I had an epiphany today. Sane people do not run internet marketing agencies.

They develop tools.

They sell training.

But agencies? No chance. Don’t worry, I’m not going anywhere. I haven’t been sane since I was 3. If you’re relatively balanced, though, you’ll heed these warnings:

  1. Online agencies are a weird hybrid of a traditional print agency and a ‘web’ company, combining the disadvantages of both: No real assets, undervalued services, 1,000 clowns all clamoring that they can do what you do, and a payroll to meet. We’re the Tromboon of the services world.
  2. Our income is at the mercy of services-based contracts which can be shredded at any time. Write any contract you want. If your client decides to break it, they can break it. Then you ask yourself: Is it worth it to go to court? In 16 years, I’ve never said ‘yes’.
  3. We don’t control the channels. When Madison Ave. agencies sprang up, they bought and sold the TV time and print space their clients needed. And the networks and publishers needed the agencies to sell it all. Not so on the internet, where anyone with a credit card can accidentally spend $35,000 on PPC ads, overnight.
  4. The channels compete with us. Google has an SEM consulting team. So does Bing. Most e-mail marketing providers have in-house teams, too. Sure, they’re all devoted to parting hapless clients from their money. They don’t provide a lot of value—most clients understand that. But it’s still a ridiculous situation. I bring Google, Bing et al business. In exchange, they compete for our business, and our staff.
  5. There’s no there, there. You’re constantly competing with morons who can’t even do SEO on their own sites, but “Dare you to compare my results to any other internet marketing consultant.” OK. How’s about I grab your top 2 clients and see if they rank in the top 5 for the first 2 words in their title tag? Oh, that’s not your target phrase? OK. Tool.
  6. You don’t get much time to work on intellectual property, training, etc. That’s because you’re too busy whining on your blog.
  7. You’re at the mercy of your vendors.
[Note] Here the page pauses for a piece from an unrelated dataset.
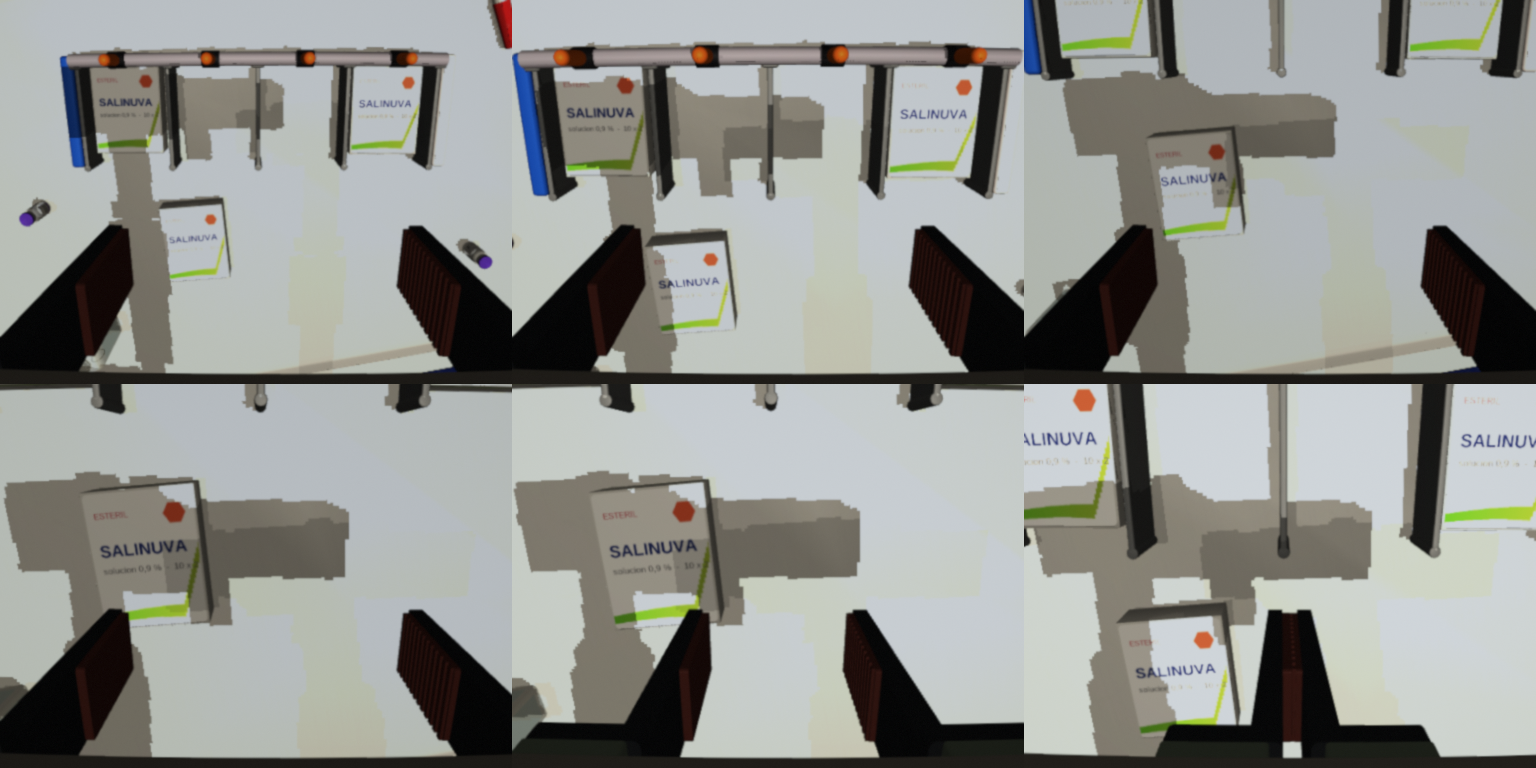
All it takes is your web hosting provider, or your e-mail marketing provider, or your landlord to have some kind of total clusterf%$$ and you get to spend two weeks straightening it out.
  8. You’re always working in the business, not on it. I’m a crappy CEO, I admit. I’m too apt to dive into client work. But most agencies, including Portent, get stuck in this awkward in-between state: Not quite big enough to push the CEO out of day-to-day affairs, and not quite small enough to let the CEO comfortably consult with each client. If you figure out how to break that deadlock, let me know.
  9. Lack of legitimacy. 16 years in business and I still have companies asking me for my last 3 years of financial statements to make sure Portent is ‘for real’. Are you kidding me? I’ve been profitable more years than they have!
  10. The leeches flock. If your agency’s been around more than 10 years, you start getting calls from folks who want to ‘partner’ with you. In a few cases, there’s a good relationship to be had. In most, though, ‘partner’ means ‘Attach myself to your agency like a tick, suck out a few clients, then fall off, bloated and dead, after six weeks.’ Choose partners carefully.
  11. Your most valuable asset is hardest to sell. You know a lot of stuff. Your expertise is amazing. But clients want hourly rates. VC’s turn up their noses. Why? Because you can’t put knowledge in cans on a shelf. You don’t stock it or store it. It’s an invisible, intangible asset that you blurt out in a 30-second conversation. That one suggestion you just made probably increased client earnings by 15%. Billable value? $.45, and the CFO is going to call you on it.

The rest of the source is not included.